David Scott (2002) proposed that "the greatest challenge for learning is how we educate for a world that is a living, breathing organism rather than a hierarchical machine....The problem of learning may reside in our theories of the mind, but it is also possible that the mind has not been allowed to play with all the cards that the evolution of the universe has built in." He foresaw  a new theory of a holistic universe emerging.  Instead of focusing almost on cognitive, rational intelligence, new insights into learning may come from "exploring the full potential  of a  human being,' including kinesthetic, aesthetic, emotional and spiritual intelligence as well as the cognitive. "There may be a deep relation between the structures of the mind and of Universe,  he says. And learning research may progress to more integral levels of consciousness, "to more integrated human beings, and to a more just, caring and connected world.

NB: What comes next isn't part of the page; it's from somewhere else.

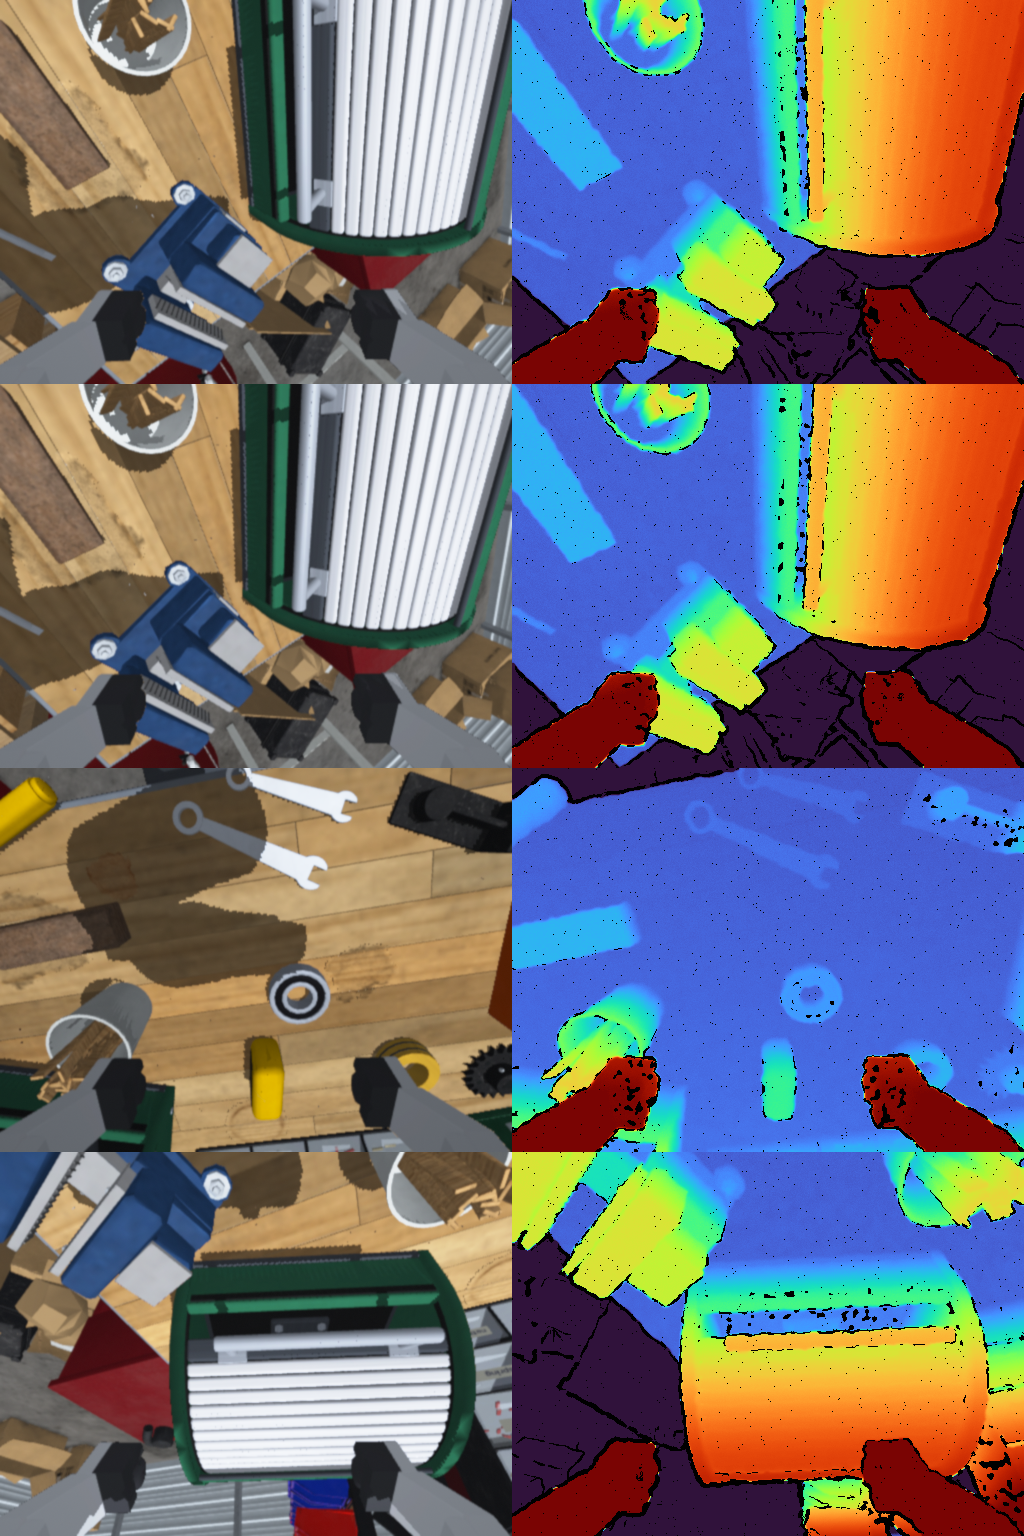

So what about an `ethical/moral brain? <http://mattersofconsequence.com/MOCfig2.html>. Benking (2001) said that “there was hope in the past decades that the computer might become the new magnifying glass for the human intellect, but we really have to do the thinking ourselves, cultivating our imagination and creativity” and finding ‘ a new quality by combining the human intuition with machine precision and repeatability…We work on self models and extension systems.” He quotes Friedrich Ruckert: “Maps make the world comprehensible to us. We are still waiting for the star-maps of the spirit.”